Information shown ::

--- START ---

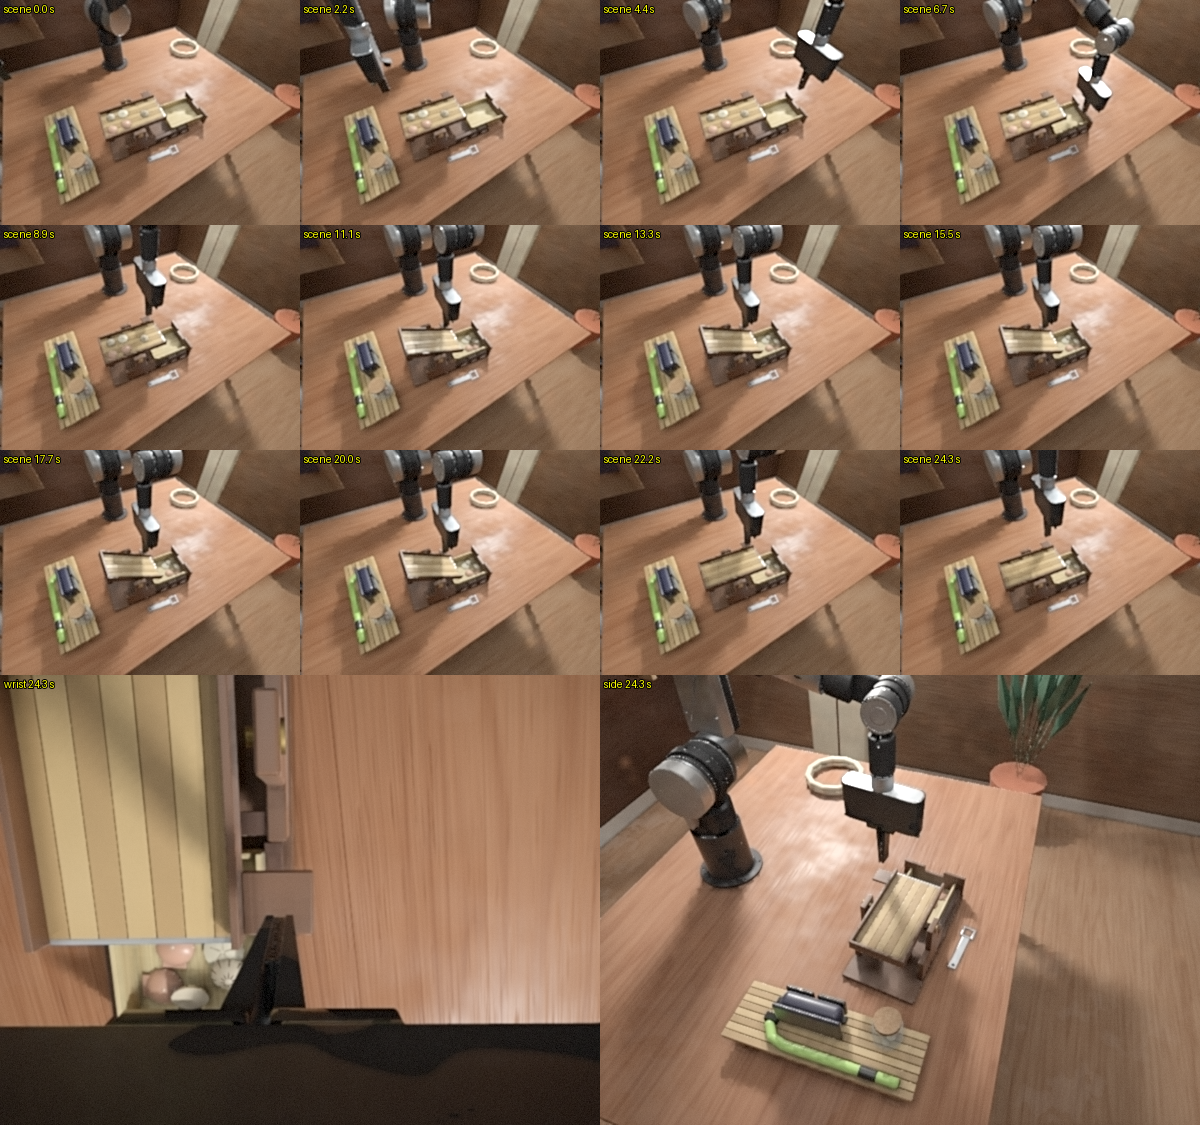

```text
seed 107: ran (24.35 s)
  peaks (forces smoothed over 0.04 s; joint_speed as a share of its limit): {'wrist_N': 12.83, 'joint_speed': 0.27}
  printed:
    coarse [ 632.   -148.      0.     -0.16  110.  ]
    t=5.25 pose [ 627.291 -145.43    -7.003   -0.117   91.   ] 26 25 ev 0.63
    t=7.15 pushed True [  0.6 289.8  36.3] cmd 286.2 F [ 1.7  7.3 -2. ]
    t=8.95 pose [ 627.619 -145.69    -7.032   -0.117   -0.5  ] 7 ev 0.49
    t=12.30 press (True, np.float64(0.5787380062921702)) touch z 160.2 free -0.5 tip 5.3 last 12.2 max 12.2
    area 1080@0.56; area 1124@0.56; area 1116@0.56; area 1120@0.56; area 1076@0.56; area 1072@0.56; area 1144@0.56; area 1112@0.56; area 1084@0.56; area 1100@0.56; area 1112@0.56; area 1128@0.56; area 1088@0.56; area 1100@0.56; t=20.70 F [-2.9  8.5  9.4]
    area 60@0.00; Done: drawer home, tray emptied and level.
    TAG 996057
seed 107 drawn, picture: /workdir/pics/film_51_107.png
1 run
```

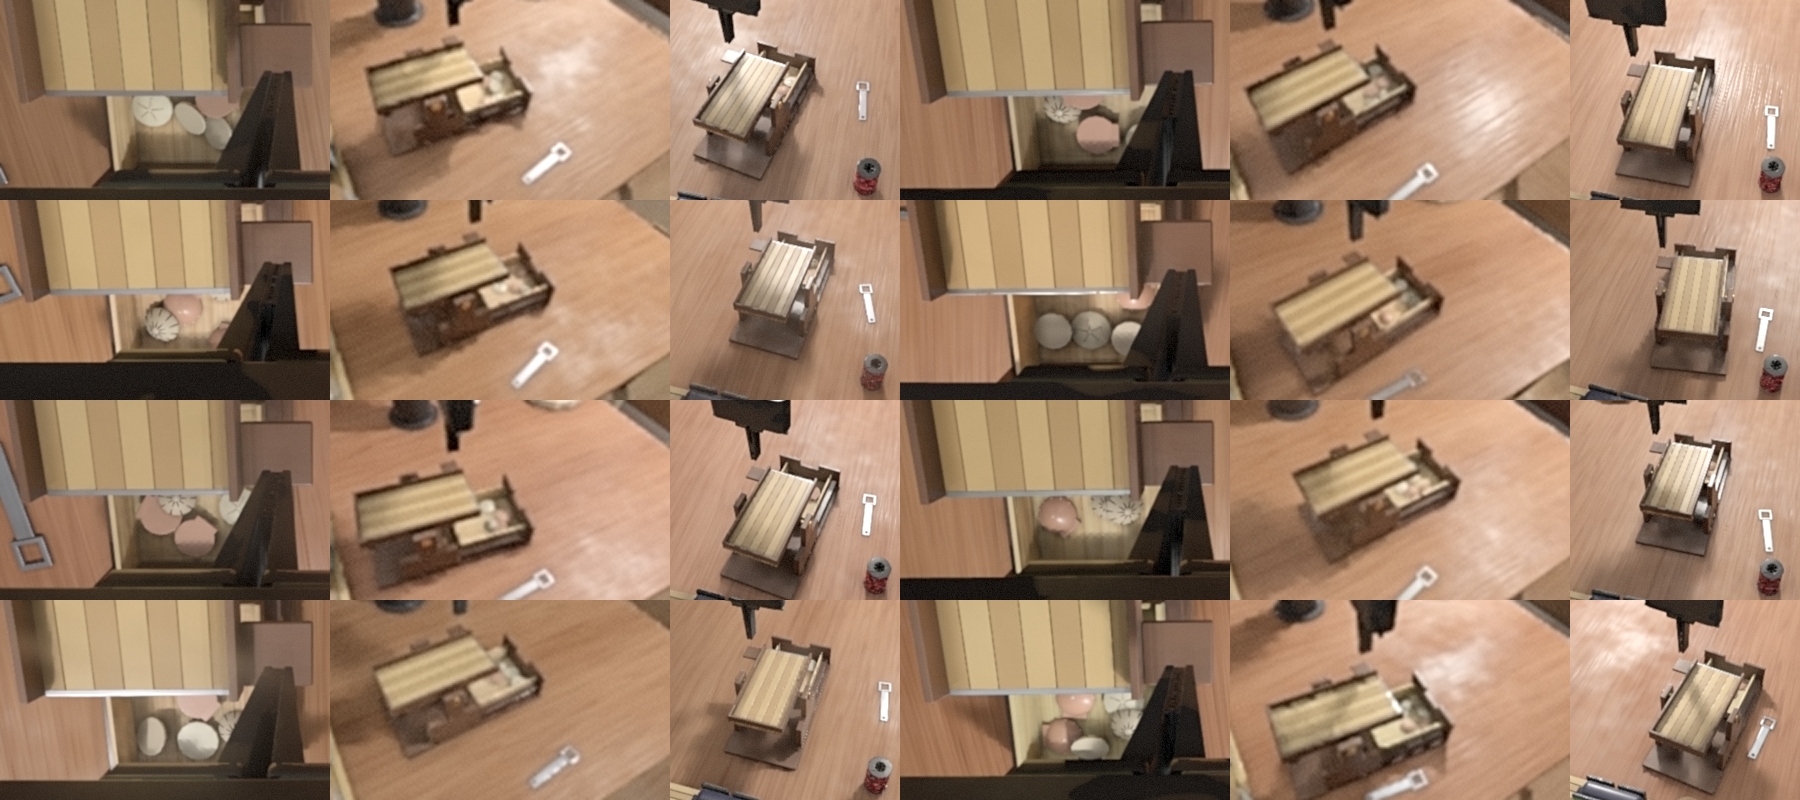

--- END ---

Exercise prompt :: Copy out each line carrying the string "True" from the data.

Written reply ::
    t=7.15 pushed True [  0.6 289.8  36.3] cmd 286.2 F [ 1.7  7.3 -2. ]
    t=12.30 press (True, np.float64(0.5787380062921702)) touch z 160.2 free -0.5 tip 5.3 last 12.2 max 12.2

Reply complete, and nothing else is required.